The majority also overlooks a significant procedural distinction between an application for a COA and a merits appeal. The majority expresses “doubt that any more judicial time will be wasted in rejection of frivolous claims made in defense of judgment on an appeal already taken than would be wasted in rejection of similar claims made in ... a separate proceeding for a certificate of appealability.” Ante, at 800. But a COA can be decided by a single court of appeals judge, 28 U.S.C. § 2253(c)(1), while a merits appeal must be heard by a three-judge panel.
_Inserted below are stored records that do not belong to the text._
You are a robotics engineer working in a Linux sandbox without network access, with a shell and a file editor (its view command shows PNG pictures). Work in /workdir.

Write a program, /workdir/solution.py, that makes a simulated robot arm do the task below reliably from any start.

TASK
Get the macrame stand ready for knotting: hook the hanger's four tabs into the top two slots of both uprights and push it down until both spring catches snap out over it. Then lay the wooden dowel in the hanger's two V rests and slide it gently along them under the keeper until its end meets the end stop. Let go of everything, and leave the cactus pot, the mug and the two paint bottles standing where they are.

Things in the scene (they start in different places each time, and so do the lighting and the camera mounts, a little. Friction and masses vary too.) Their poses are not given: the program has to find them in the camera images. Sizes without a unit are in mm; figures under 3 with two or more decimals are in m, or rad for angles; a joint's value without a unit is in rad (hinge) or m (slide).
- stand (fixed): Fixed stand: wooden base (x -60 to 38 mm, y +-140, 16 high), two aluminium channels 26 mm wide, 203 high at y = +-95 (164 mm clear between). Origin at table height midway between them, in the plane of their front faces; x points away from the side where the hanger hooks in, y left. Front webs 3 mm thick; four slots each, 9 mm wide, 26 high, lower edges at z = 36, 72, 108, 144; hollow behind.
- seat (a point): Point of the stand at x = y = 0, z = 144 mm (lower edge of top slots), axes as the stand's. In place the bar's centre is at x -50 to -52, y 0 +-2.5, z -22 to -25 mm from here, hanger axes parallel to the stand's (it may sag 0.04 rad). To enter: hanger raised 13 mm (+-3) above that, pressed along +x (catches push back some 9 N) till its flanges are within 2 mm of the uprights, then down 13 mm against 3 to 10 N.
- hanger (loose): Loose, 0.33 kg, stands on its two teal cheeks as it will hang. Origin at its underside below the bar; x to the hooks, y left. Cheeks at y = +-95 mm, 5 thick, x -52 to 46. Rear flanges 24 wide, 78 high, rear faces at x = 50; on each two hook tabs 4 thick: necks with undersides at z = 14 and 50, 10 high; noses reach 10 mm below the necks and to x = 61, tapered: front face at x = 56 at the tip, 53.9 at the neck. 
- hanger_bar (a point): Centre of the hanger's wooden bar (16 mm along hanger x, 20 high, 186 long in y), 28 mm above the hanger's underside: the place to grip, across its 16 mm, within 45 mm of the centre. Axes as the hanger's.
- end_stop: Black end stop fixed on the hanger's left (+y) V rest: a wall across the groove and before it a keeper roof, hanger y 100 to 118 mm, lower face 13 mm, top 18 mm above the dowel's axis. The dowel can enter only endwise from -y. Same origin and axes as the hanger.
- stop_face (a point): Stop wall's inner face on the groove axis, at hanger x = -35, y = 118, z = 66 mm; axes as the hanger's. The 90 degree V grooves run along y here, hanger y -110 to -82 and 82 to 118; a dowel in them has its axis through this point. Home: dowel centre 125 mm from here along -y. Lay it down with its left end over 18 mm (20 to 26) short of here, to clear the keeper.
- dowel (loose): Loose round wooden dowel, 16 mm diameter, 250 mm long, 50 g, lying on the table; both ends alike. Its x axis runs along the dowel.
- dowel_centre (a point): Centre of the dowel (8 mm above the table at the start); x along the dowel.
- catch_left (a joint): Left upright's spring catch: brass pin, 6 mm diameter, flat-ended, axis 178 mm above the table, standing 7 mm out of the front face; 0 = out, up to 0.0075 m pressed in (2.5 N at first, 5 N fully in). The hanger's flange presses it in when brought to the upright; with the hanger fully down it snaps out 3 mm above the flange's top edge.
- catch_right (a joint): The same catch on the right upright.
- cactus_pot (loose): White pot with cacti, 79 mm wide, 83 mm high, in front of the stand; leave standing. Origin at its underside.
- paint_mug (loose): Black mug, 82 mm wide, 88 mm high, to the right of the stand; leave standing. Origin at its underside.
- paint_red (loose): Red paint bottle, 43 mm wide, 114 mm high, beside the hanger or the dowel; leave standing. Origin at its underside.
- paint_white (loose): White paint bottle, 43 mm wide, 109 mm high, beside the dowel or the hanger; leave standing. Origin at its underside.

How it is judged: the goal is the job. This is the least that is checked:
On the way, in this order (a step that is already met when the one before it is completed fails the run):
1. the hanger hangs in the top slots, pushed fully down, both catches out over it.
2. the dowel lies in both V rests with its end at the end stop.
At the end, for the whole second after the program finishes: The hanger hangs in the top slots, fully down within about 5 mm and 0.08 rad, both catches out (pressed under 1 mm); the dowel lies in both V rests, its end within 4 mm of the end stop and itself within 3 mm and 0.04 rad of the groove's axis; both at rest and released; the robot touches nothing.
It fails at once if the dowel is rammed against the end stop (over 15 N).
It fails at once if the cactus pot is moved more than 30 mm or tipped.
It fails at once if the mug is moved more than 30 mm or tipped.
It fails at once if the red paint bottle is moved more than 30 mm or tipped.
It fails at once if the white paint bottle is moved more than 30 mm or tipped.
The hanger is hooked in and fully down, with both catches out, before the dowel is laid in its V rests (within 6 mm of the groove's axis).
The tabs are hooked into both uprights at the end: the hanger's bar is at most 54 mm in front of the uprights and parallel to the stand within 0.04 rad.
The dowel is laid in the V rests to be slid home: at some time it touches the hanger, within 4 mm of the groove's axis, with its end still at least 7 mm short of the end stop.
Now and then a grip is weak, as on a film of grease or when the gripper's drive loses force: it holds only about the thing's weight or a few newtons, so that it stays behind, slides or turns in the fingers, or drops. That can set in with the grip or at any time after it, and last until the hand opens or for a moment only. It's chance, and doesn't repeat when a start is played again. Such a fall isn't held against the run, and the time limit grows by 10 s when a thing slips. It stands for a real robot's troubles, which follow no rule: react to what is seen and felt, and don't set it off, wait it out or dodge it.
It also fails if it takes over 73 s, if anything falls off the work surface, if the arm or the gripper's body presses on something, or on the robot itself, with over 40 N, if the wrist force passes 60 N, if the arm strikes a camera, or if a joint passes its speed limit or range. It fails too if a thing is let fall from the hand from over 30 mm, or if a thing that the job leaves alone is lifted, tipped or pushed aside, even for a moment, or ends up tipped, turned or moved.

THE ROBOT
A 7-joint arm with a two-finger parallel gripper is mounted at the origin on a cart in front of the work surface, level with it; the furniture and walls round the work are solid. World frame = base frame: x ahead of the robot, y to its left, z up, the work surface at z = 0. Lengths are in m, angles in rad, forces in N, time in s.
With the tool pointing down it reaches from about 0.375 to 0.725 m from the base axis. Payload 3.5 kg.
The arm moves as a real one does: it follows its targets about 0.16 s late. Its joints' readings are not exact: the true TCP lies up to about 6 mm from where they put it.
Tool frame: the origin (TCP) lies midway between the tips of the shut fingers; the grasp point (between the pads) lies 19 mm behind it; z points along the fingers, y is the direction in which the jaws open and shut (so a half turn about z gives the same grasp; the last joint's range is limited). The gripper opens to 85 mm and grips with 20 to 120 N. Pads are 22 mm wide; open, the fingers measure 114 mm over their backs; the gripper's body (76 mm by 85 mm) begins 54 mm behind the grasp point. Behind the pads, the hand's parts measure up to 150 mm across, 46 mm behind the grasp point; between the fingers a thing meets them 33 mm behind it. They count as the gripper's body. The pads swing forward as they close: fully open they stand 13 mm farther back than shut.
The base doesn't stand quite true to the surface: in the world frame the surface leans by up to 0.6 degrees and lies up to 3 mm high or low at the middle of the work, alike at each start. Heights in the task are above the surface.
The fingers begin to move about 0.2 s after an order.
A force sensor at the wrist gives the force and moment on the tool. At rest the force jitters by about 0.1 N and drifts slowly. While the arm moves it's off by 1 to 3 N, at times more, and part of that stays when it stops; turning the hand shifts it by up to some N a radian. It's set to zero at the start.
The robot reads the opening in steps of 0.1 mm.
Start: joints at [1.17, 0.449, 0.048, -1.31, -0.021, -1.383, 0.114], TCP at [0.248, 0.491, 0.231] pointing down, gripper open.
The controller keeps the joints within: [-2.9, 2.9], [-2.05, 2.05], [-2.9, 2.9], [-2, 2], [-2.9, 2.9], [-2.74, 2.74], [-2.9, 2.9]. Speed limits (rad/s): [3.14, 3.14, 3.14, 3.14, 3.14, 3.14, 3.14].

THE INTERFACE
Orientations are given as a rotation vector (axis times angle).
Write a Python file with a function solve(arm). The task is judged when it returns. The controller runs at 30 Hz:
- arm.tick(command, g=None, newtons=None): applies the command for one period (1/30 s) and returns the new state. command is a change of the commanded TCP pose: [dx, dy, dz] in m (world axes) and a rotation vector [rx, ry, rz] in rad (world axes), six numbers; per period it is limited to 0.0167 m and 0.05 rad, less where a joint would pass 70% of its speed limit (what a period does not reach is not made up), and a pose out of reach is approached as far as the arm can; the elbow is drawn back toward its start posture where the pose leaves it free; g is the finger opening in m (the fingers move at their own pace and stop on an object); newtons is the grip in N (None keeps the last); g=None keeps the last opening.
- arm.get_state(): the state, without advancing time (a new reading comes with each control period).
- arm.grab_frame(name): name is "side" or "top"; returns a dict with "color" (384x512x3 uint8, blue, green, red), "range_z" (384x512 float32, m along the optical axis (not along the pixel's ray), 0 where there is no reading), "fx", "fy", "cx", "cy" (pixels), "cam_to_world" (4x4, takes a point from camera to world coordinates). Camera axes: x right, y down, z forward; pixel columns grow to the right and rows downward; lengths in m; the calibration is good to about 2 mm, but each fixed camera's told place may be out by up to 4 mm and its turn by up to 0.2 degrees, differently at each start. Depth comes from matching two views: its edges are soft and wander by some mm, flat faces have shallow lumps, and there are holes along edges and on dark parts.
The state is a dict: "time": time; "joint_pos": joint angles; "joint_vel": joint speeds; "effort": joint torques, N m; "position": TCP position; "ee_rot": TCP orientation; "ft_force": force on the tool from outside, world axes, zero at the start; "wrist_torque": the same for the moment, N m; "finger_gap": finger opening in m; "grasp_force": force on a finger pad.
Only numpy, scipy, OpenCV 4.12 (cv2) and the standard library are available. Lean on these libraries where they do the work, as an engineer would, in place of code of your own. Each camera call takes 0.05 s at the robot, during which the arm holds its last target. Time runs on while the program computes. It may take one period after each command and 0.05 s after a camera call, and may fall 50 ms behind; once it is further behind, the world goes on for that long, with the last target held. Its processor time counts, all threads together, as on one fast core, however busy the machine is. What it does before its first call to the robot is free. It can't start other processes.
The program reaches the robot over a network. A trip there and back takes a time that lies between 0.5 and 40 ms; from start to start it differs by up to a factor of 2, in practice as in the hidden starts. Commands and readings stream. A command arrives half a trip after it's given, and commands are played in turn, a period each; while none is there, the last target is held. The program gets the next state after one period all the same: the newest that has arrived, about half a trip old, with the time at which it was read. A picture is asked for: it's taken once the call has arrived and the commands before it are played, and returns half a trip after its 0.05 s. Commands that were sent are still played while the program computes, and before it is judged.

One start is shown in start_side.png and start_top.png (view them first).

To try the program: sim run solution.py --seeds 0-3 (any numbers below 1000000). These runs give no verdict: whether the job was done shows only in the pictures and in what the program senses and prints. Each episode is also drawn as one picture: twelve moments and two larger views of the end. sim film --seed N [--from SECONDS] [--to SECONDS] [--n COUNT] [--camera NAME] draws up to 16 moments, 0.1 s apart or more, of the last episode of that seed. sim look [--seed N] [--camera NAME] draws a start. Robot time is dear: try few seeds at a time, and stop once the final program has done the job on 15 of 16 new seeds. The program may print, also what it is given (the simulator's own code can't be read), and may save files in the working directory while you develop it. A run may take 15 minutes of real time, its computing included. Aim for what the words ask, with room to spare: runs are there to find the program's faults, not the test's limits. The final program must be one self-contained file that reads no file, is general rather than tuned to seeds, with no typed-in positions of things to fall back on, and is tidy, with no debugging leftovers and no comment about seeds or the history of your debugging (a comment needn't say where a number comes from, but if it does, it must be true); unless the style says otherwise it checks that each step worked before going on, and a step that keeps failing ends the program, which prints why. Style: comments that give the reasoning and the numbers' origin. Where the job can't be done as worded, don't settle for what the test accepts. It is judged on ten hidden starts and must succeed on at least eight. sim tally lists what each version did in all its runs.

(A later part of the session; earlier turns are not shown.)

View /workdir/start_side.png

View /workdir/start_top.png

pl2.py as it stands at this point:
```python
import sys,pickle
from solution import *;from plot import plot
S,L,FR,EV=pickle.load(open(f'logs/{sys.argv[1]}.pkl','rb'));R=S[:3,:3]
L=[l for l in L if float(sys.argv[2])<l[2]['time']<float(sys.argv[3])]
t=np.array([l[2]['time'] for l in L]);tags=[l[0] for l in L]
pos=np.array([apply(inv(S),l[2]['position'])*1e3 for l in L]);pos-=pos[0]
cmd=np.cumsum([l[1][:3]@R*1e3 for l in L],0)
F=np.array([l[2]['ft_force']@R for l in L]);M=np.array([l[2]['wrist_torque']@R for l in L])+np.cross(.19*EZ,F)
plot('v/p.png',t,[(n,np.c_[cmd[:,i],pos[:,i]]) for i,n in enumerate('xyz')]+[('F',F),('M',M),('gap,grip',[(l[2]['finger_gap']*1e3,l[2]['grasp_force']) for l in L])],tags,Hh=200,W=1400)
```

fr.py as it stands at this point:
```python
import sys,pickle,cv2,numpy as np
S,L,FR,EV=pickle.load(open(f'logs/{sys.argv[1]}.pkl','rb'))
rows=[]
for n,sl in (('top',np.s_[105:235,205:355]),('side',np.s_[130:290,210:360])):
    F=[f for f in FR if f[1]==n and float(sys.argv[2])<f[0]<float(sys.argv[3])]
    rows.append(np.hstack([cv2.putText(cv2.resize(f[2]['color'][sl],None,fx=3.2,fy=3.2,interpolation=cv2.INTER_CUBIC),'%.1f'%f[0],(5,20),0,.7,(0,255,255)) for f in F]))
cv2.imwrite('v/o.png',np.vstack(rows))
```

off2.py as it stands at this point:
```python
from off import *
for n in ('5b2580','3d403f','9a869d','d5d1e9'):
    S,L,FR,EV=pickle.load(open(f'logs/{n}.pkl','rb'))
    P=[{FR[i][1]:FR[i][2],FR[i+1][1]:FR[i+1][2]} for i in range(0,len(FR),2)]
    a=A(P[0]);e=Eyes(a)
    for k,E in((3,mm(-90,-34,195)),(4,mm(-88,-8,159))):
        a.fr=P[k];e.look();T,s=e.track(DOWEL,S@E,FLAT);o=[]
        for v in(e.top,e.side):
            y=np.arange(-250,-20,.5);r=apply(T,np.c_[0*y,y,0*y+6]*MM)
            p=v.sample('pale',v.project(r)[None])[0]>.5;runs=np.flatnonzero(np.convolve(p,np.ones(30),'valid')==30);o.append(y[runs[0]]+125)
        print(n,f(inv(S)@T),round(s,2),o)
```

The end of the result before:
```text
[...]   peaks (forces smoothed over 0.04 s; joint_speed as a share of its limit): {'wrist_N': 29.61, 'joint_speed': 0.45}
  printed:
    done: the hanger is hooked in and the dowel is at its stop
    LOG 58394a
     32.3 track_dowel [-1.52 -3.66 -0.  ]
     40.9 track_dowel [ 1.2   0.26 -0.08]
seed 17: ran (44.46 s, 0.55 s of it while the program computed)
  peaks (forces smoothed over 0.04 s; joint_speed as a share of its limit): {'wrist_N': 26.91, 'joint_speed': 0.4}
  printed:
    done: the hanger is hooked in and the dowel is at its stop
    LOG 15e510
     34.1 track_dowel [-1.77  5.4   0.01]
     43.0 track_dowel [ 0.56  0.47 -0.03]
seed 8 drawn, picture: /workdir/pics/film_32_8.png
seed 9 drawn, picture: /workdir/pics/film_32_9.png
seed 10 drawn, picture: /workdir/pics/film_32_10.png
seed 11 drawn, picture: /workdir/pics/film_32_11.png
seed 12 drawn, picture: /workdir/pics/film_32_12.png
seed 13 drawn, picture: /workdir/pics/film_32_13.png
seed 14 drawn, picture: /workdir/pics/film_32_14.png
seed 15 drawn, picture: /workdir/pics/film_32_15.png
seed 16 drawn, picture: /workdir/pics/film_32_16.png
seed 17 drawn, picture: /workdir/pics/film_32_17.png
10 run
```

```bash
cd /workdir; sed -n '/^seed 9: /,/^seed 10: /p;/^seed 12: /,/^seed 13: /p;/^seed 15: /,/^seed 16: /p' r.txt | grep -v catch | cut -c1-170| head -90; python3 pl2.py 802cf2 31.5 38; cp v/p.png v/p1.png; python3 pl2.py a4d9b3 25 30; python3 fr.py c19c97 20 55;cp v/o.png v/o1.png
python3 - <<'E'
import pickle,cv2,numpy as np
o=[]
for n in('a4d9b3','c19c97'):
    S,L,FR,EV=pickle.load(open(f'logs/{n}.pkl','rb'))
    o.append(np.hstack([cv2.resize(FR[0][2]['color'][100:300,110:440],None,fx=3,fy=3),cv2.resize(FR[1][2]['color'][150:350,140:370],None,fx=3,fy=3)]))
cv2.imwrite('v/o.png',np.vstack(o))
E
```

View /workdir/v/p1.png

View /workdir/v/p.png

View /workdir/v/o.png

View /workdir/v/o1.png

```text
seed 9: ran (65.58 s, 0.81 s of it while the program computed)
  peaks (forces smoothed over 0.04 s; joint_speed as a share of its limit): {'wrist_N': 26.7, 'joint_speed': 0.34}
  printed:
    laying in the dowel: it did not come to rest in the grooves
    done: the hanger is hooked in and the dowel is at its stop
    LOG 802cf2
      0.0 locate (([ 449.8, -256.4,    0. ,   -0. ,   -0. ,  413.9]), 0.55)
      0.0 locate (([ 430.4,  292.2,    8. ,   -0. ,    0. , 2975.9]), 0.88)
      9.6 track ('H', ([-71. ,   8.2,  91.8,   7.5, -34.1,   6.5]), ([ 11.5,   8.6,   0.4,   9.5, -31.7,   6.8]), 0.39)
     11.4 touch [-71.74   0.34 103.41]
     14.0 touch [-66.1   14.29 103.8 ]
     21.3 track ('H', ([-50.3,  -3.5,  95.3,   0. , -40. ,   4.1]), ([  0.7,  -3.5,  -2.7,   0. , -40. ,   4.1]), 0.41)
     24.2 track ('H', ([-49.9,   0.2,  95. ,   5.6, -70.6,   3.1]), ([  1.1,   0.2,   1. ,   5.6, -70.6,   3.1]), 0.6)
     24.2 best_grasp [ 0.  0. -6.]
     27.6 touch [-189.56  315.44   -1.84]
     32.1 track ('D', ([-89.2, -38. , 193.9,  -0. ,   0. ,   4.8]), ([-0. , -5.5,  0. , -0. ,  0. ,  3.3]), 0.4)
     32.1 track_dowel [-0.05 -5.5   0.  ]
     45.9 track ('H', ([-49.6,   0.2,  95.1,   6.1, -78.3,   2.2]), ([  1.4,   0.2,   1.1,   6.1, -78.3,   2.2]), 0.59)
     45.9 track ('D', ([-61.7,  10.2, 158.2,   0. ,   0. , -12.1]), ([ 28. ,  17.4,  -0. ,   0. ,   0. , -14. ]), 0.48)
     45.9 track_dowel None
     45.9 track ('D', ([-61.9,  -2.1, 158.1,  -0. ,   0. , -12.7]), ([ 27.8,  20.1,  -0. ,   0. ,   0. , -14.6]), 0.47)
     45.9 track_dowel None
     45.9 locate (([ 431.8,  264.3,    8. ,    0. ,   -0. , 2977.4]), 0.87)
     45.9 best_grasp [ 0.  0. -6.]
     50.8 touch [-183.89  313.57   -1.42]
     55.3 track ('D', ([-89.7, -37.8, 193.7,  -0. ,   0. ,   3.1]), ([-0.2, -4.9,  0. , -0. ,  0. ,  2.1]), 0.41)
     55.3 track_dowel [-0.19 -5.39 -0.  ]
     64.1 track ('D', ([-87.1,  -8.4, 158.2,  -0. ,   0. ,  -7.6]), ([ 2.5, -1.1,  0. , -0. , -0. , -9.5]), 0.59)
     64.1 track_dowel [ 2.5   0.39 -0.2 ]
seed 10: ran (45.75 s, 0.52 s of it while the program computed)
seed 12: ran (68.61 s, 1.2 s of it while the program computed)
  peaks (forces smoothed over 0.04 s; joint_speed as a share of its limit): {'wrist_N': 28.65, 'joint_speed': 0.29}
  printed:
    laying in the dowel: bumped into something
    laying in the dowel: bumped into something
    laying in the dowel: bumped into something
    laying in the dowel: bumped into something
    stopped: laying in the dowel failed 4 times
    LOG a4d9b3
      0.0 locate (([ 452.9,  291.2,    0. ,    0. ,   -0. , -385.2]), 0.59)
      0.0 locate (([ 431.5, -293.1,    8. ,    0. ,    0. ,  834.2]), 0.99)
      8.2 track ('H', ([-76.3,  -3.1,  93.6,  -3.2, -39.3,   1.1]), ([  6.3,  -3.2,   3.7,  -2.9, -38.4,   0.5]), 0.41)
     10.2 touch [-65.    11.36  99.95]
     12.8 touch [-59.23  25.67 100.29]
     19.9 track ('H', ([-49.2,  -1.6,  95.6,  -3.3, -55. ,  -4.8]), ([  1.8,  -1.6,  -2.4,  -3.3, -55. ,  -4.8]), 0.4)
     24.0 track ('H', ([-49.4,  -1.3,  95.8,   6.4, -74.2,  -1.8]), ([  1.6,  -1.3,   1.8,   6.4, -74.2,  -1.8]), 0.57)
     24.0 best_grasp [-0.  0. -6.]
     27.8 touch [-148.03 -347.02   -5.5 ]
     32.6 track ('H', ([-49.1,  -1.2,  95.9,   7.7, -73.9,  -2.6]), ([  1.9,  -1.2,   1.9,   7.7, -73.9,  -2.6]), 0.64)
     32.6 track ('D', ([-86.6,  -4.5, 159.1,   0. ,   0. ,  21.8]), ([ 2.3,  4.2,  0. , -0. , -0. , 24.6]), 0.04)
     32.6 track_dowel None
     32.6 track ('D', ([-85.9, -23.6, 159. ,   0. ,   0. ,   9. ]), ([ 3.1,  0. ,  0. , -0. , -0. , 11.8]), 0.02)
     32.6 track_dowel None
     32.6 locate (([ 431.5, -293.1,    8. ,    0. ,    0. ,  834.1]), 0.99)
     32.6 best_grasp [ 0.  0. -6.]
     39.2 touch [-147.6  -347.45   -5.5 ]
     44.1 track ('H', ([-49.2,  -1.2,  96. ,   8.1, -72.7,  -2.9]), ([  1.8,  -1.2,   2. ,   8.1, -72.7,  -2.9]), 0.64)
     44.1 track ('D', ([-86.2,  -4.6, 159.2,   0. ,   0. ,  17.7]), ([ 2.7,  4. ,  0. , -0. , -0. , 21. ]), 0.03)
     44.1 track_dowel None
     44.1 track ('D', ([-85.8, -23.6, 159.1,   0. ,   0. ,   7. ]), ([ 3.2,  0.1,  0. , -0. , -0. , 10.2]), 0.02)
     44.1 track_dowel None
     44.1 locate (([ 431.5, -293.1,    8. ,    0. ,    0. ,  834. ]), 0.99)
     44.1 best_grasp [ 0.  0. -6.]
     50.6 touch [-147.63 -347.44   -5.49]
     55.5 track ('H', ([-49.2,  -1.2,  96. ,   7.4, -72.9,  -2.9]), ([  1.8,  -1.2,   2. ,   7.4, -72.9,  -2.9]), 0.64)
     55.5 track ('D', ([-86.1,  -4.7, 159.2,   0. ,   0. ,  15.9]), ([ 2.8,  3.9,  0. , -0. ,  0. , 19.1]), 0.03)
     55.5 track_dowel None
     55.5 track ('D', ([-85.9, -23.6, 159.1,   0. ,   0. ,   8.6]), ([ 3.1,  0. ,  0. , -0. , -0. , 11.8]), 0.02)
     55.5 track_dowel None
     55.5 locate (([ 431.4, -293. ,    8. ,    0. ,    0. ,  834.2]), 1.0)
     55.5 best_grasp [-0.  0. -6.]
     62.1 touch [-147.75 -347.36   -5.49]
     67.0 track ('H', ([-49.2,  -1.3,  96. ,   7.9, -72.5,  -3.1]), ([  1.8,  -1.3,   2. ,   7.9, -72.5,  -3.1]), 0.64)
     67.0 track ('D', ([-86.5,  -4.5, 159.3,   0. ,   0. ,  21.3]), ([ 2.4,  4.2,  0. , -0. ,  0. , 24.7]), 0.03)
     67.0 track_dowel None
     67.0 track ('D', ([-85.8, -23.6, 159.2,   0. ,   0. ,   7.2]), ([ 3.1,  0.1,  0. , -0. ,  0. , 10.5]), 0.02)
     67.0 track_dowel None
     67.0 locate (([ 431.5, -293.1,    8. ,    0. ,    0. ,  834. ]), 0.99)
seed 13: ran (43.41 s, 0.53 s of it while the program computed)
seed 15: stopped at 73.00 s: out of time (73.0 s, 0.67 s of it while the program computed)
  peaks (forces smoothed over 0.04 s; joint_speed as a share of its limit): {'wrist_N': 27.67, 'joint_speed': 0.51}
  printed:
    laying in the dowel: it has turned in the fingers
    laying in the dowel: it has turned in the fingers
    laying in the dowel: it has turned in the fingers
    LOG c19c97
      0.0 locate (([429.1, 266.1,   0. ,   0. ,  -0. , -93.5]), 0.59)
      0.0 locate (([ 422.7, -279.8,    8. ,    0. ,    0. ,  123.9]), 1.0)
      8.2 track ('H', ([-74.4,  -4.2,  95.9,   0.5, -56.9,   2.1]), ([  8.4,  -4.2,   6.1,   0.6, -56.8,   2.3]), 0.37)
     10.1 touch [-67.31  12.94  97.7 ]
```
By mandating the involvement of two additional judges in the adjudication of these claims, today's ruling triples the burden on the Courts of Appeals.
* * *
This Court has repeatedly recognized that AEDPA's purpose is to “reduc[e] delays in the execution of state and federal criminal sentences.” Ryan v. Valencia Gonzales, 568 U.S. ––––, ––––, 133 S.Ct. 696, 709, 184 L.Ed.2d 528 (2013) (internal quotation marks omitted). One of the key ways in which AEDPA encourages finality is to narrow the scope of appellate review by requiring habeas petitioners to obtain COAs. The majority's decision undermines that legislative choice and, in so doing, transforms the understanding of conditional-release orders that has prevailed since the Court first announced their creation. I respectfully dissent.